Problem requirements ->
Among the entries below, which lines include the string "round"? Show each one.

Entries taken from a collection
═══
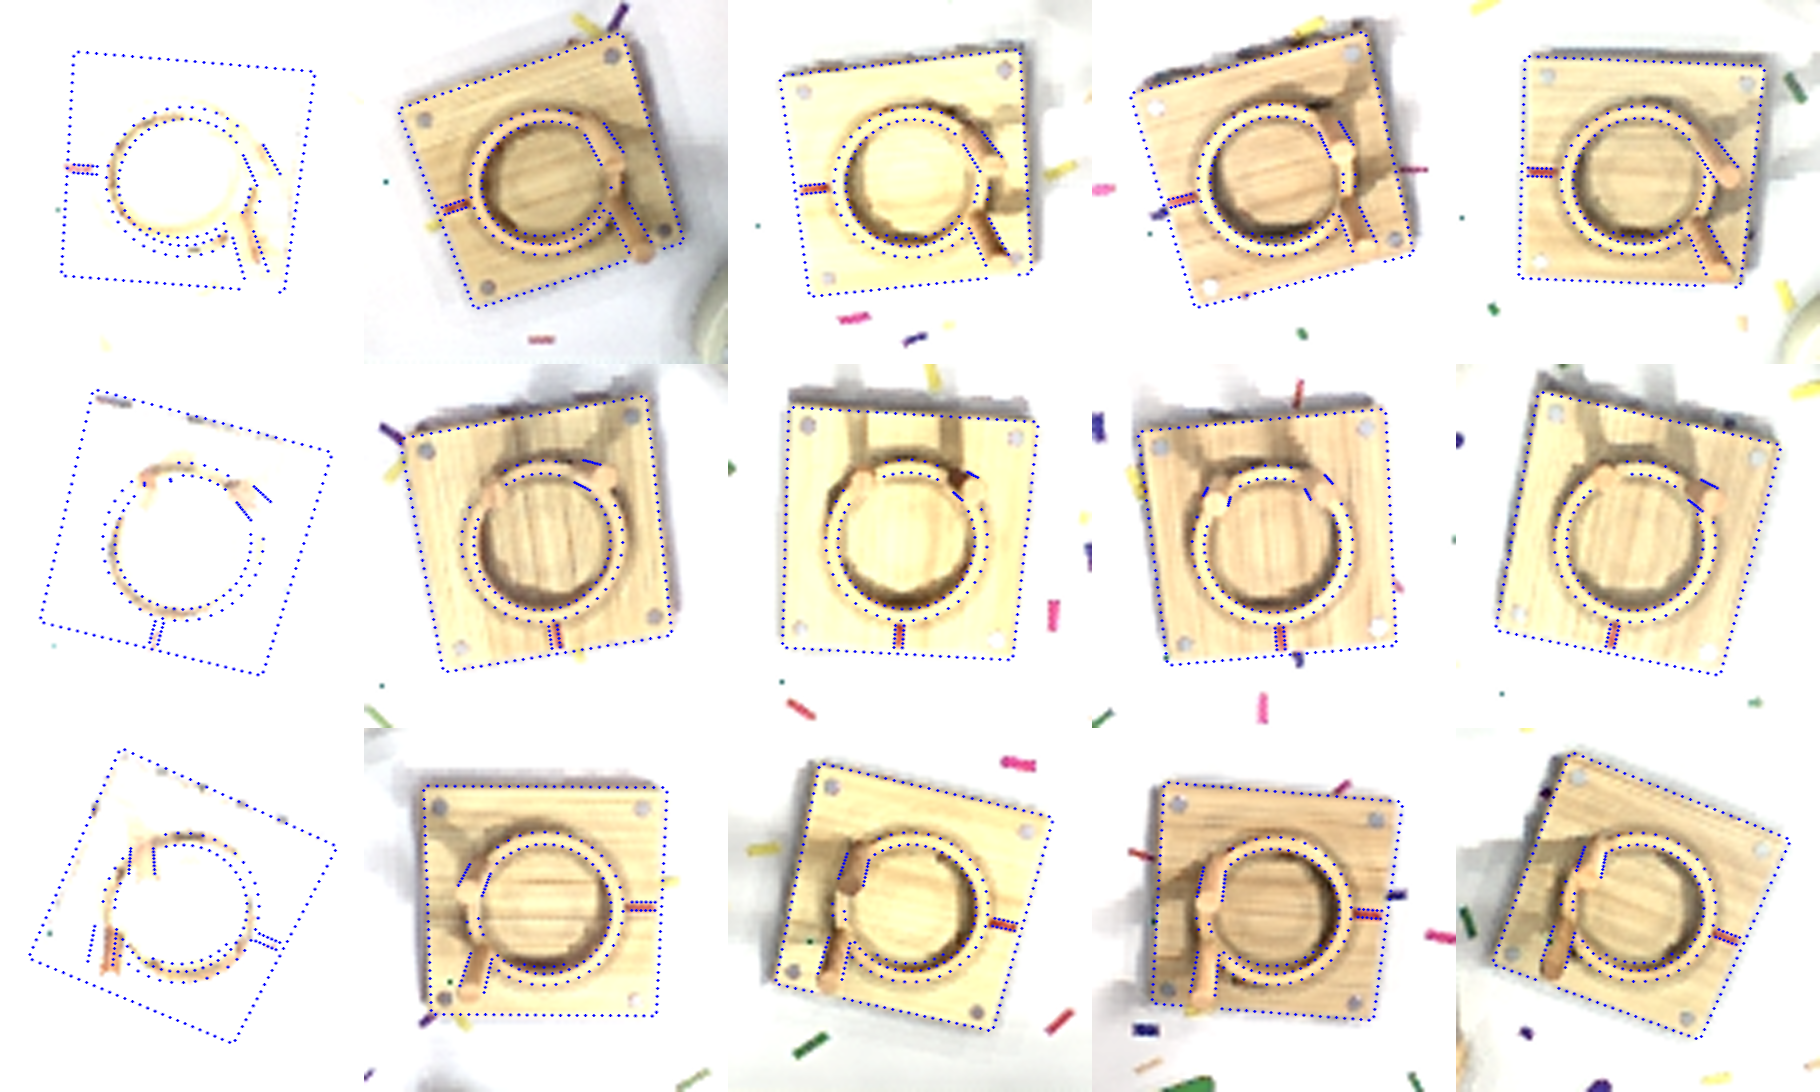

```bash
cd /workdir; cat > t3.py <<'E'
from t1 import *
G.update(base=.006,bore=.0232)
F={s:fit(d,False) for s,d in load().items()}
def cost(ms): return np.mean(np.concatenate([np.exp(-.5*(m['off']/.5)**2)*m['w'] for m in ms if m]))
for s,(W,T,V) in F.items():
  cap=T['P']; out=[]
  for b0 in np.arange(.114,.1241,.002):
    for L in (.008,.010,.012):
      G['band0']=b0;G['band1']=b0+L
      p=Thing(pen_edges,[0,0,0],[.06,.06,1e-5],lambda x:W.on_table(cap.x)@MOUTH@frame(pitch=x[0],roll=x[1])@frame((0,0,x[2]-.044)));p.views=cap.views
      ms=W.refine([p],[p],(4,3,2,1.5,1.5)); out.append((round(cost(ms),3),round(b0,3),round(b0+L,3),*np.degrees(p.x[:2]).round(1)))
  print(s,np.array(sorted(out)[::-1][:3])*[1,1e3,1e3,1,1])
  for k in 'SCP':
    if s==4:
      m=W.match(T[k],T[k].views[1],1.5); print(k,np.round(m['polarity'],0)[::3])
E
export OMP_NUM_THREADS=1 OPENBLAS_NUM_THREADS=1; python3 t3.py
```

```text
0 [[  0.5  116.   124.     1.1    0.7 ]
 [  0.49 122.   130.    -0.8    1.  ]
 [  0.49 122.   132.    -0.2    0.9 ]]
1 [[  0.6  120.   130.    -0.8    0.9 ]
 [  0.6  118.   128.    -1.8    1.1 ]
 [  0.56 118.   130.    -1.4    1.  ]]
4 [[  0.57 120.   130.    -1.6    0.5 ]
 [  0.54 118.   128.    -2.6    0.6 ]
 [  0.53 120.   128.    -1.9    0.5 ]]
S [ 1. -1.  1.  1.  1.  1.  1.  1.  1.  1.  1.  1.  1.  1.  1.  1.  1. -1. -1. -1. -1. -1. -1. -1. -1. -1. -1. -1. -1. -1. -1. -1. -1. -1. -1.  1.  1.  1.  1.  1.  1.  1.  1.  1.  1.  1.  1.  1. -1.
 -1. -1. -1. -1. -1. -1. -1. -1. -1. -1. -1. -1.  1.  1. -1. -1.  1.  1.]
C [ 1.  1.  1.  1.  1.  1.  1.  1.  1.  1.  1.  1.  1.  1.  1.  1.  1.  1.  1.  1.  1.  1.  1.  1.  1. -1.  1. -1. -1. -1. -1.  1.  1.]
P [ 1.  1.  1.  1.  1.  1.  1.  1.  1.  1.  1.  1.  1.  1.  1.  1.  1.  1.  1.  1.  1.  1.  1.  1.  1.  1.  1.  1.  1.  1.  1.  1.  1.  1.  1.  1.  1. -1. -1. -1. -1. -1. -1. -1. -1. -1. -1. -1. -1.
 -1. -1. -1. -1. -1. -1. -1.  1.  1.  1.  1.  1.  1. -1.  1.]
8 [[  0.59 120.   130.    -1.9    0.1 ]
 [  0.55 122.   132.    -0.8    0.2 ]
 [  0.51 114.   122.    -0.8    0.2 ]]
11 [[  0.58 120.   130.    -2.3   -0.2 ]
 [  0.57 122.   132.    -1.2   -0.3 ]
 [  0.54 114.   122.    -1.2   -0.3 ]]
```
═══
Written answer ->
      ms=W.refine([p],[p],(4,3,2,1.5,1.5)); out.append((round(cost(ms),3),round(b0,3),round(b0+L,3),*np.degrees(p.x[:2]).round(1)))
      m=W.match(T[k],T[k].views[1],1.5); print(k,np.round(m['polarity'],0)[::3])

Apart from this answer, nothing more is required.